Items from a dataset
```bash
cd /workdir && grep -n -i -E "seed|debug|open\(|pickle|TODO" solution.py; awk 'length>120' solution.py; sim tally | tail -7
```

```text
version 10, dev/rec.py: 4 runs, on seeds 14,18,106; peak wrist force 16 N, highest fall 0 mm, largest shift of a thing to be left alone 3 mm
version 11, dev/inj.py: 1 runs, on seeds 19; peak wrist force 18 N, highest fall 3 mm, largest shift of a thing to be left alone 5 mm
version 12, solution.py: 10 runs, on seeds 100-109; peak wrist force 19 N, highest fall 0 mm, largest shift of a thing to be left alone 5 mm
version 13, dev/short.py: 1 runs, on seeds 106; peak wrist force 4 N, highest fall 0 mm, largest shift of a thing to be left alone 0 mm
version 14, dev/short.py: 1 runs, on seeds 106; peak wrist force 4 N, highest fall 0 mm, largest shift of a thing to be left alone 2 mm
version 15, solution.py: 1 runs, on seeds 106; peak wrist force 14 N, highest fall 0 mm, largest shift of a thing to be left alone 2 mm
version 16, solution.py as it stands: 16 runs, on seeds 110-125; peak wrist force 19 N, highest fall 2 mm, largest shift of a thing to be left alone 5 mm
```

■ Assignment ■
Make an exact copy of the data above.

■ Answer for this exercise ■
```bash
cd /workdir && grep -n -i -E "seed|debug|open\(|pickle|TODO" solution.py; awk 'length>120' solution.py; sim tally | tail -7
```

```text
version 10, dev/rec.py: 4 runs, on seeds 14,18,106; peak wrist force 16 N, highest fall 0 mm, largest shift of a thing to be left alone 3 mm
version 11, dev/inj.py: 1 runs, on seeds 19; peak wrist force 18 N, highest fall 3 mm, largest shift of a thing to be left alone 5 mm
version 12, solution.py: 10 runs, on seeds 100-109; peak wrist force 19 N, highest fall 0 mm, largest shift of a thing to be left alone 5 mm
version 13, dev/short.py: 1 runs, on seeds 106; peak wrist force 4 N, highest fall 0 mm, largest shift of a thing to be left alone 0 mm
version 14, dev/short.py: 1 runs, on seeds 106; peak wrist force 4 N, highest fall 0 mm, largest shift of a thing to be left alone 2 mm
version 15, solution.py: 1 runs, on seeds 106; peak wrist force 14 N, highest fall 0 mm, largest shift of a thing to be left alone 2 mm
version 16, solution.py as it stands: 16 runs, on seeds 110-125; peak wrist force 19 N, highest fall 2 mm, largest shift of a thing to be left alone 5 mm
```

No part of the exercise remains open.